Hi Roshan,
Thank you for the detailed explanation.
In our experiments, we are using cgroups. Each of the components will be
allocated certain amount of cpu by using cgroups (and it will not be shared
with other components). In this scenario, we want to conduct some experiments
with and without backpressure (aiming to maximize the allocated cpu
utilization, and allowing the components to execute in speeds unrelated to
others as you mentioned).
Is there a way to disable backpressure by modifying the code? From the code
it seems like the backpressure status is set whenever any tuples are entered
into backpressure queue. The status seems to be communicated to the parent
through netty. Is there a way to modify the code, so that the parent just drops
the tuple at the parent if the backpressure status is set?

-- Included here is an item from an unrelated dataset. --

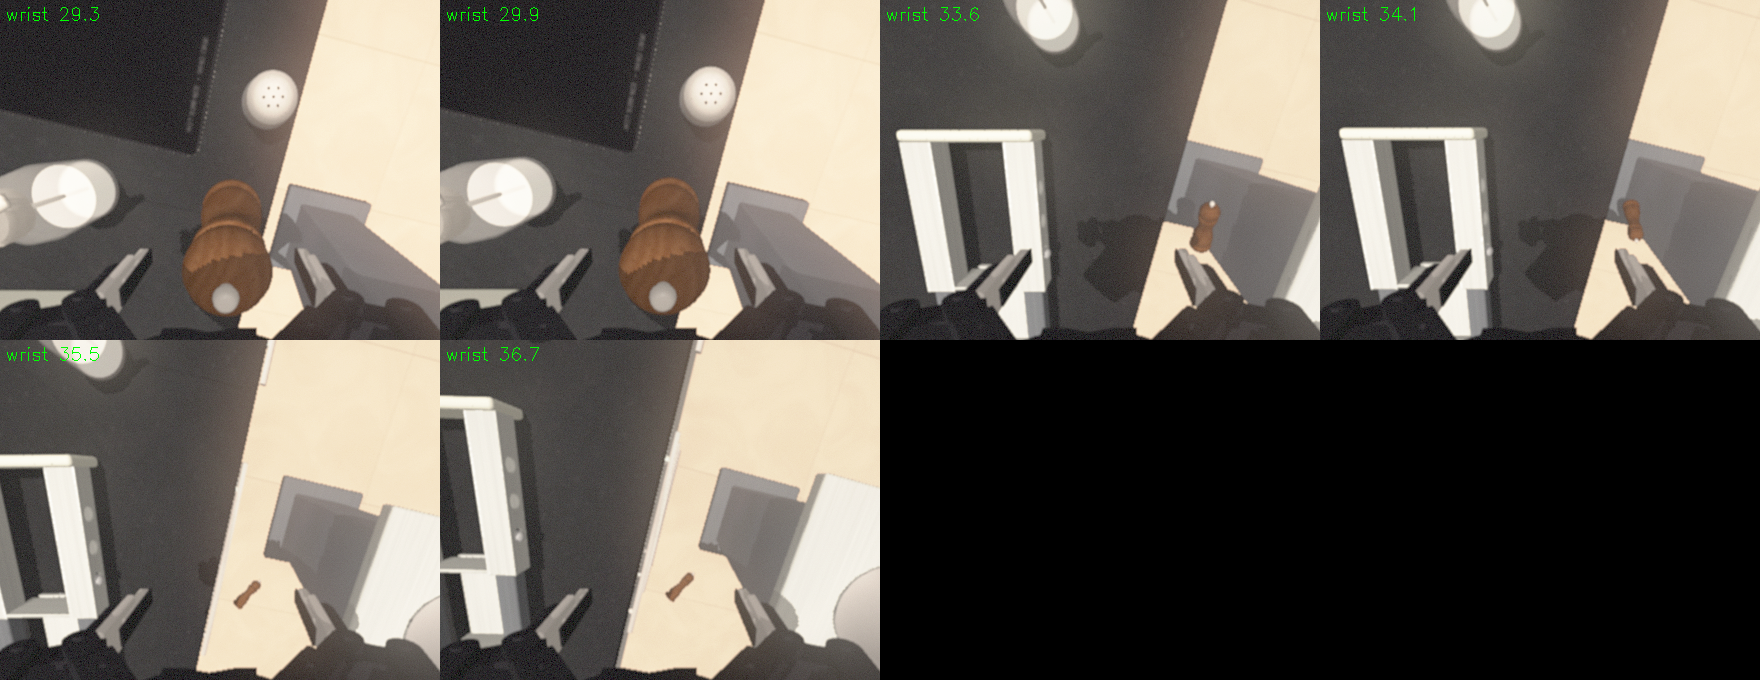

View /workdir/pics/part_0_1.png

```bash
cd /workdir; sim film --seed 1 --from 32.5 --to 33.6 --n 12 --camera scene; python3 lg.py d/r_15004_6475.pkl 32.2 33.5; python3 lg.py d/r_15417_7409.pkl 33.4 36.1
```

thanks for your time and help.
warm regards,
ravi
________________________________
From: Roshan Naik <[email protected]>
Sent: Friday, April 13, 2018 1:03 PM
To: [email protected]
Subject: Re: Disable backpressure in Storm 2.0
For at-most-once semantics you need to disable ACKing by setting acker count to
0. BP is not intended for that.
IMO you need BP for what you are trying to do. Dropping messages under BP will
lead to a situation where each component runs at a speed that is unrelated to
the rest of the topology and this will skew your CPU consumption measurements.

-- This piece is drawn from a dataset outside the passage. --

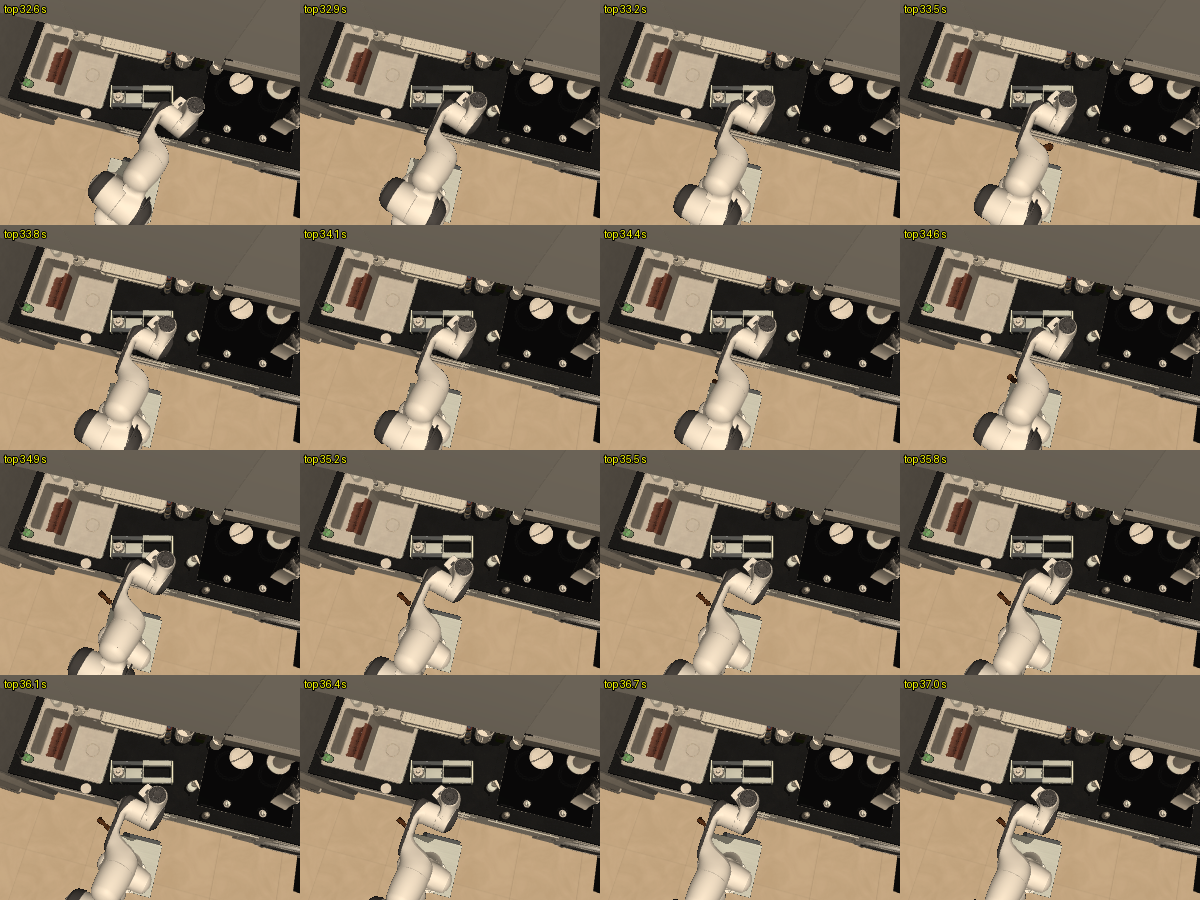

Some of the CPU will get wasted in processing messages that get discarded.
Also this leads to a very degenerate case of at-most once where there is heavy
data loss.
On Thursday, April 12, 2018, 7:40:30 AM PDT, ravi kiran puttaswamy
<[email protected]> wrote:
Thanks Roshan for the detailed answer.
This is for a research project, which assumes a topology configured in an at
most once semantics. Loss of tuples is tolerable. We want to study the
relationship between maximum throughput and the amount of processing power
(mainly CPU) allocated to the topology. We want to ensure that the topology is
using as much of the CPU provided to it. In case of backpressure, the input it
getting throttled. (I am additionally using cgroups to control the amount of
CPU allocated to each component. So storm 2.0 is my only option).

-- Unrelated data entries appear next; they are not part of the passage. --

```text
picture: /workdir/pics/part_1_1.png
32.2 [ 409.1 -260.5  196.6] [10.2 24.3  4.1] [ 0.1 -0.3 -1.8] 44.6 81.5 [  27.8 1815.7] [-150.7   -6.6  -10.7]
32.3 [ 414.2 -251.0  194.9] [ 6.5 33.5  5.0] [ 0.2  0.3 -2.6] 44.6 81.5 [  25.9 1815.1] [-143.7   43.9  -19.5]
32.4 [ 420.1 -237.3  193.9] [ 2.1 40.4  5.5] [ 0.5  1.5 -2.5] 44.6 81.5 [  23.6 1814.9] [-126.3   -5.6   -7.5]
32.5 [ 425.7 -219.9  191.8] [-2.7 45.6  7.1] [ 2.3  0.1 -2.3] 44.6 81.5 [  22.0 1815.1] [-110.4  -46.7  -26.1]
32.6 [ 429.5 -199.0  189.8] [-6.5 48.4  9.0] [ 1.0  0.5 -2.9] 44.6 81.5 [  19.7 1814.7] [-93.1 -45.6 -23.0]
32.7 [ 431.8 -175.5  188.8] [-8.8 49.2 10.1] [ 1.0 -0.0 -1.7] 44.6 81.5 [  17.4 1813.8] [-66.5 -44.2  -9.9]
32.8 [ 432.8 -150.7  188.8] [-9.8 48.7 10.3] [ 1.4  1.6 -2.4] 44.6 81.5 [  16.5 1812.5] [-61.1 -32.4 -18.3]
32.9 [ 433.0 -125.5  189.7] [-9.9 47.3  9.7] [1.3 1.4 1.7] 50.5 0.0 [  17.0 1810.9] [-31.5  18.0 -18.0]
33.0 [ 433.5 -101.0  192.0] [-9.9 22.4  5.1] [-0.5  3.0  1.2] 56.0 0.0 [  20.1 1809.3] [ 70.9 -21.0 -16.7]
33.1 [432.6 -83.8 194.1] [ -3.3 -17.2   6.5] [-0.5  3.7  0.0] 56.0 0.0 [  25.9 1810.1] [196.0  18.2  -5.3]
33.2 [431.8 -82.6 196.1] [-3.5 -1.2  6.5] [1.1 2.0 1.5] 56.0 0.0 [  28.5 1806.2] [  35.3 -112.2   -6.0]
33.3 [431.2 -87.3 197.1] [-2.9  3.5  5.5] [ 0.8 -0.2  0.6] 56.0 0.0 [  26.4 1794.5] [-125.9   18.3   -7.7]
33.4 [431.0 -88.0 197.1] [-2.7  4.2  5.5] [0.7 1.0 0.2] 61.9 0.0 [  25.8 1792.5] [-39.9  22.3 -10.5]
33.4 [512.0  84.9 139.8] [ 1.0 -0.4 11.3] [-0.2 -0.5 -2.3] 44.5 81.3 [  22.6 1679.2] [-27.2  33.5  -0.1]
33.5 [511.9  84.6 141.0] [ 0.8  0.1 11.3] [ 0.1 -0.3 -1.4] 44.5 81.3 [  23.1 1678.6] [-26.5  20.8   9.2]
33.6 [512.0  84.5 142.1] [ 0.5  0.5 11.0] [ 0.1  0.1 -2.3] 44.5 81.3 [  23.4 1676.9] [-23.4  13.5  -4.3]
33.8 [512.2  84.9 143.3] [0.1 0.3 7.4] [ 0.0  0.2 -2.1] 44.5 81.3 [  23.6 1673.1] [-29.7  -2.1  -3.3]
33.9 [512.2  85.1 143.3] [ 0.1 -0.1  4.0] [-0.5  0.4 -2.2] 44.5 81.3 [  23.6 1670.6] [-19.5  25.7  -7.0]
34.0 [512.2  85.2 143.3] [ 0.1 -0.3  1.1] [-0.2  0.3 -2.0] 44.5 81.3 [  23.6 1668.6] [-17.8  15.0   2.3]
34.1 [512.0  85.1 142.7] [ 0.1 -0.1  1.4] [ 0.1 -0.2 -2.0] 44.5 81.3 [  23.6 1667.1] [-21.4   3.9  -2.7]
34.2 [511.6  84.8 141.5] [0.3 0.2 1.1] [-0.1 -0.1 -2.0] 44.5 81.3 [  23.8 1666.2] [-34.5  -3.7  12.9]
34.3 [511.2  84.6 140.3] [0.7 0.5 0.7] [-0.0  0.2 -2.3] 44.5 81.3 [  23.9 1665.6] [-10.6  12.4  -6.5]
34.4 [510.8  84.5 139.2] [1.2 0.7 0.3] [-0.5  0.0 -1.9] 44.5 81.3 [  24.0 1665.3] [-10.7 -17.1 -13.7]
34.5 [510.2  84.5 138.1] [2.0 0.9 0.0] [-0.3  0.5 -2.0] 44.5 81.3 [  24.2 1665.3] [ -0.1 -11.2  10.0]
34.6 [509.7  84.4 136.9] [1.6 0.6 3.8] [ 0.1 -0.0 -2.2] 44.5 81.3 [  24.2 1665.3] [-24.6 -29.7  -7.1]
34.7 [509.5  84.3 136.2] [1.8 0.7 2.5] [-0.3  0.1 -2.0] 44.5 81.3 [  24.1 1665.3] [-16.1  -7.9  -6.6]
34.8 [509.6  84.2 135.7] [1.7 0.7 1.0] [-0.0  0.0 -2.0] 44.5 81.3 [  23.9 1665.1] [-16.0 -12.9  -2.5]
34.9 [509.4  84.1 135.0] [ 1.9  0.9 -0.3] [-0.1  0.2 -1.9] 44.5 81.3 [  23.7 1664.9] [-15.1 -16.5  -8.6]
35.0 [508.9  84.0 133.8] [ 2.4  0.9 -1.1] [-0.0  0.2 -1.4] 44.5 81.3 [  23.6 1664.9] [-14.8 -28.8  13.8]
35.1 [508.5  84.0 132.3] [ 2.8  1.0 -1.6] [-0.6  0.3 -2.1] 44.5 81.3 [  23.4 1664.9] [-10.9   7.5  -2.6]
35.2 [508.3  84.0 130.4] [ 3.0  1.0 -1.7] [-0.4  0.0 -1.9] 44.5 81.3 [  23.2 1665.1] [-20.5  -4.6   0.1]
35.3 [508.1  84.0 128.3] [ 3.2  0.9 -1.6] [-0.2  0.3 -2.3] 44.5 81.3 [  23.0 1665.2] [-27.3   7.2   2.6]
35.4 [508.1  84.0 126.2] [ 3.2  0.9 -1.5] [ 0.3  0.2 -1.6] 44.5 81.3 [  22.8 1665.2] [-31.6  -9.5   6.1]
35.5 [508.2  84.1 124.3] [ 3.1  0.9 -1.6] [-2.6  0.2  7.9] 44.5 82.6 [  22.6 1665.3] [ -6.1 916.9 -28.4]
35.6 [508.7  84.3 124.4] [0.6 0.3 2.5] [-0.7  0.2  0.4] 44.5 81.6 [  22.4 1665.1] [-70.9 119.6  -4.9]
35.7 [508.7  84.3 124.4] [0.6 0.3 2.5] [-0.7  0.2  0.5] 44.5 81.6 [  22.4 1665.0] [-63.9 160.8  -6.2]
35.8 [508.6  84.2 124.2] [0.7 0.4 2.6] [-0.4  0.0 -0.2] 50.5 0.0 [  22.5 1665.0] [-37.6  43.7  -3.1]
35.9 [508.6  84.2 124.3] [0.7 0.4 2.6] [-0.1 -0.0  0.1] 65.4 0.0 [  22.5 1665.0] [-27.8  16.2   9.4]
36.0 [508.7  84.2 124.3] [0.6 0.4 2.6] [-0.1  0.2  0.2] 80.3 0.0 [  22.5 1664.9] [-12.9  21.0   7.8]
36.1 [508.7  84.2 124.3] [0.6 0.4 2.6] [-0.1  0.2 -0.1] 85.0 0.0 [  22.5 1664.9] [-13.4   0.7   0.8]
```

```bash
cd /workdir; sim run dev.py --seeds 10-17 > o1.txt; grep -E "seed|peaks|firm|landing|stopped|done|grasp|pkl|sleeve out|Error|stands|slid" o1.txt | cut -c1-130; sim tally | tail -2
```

Is it possible to configure storm to simulate at most once semantics, where the
topology is not throttled by back pressure?
Thanks again for your time,
Warm regards,
ravi
________________________________
From: Roshan Naik <[email protected]>
Sent: Thursday, April 12, 2018 1:09 PM
To: [email protected]
Subject: Re: Disable backpressure in Storm 2.0
Short answer:
It is not possible to disable backpressure in 2.0 and you don't want to do it
either.
Long Answer:
That setting applies to the 1.0 backpressure subsystem (zookeeper based) which
is layered on top of the messaging system. Storm 2.0 has a new messaging
subsystem and a very lightweight backpressure model that is tightly integrated
into the messaging subsystem (with no ZK or other external dependencies).
WRT why you don't want to disable it... If you disable backpressure & allow
upstream components to blindly pump out messages, then you are left with two
options to handle a BP situation. To hold the excess messages, you could allow
the internal queues to keep growing in an unbounded fashion, in which case the
worker process will die with an OOM exception relatively quickly. The other
option is to keep the queues bounded and drop messages once queues are full.
Both options are bad options.
In Storm 1.x you could disable the BP system (default) and fallback on
topology.max.spout.pending as an alternative BP model (if acking is enabled).
If ACKing was disabled and BP is also disabled it is easy to crash the workers.
Any reason you are looking to disable BP ?
-roshan
On Wednesday, April 11, 2018, 7:42:29 PM PDT, ravi kiran puttaswamy
<[email protected]> wrote:
Hello all,
I am configuring a storm topology to execute in at-most once semantics
without backpressure.
Can you let me know how to disable backpressure in storm 2.0? The
documentation says the earlier config "topology.backpressue.enable" will be
deprecated and removed from storm 2.0.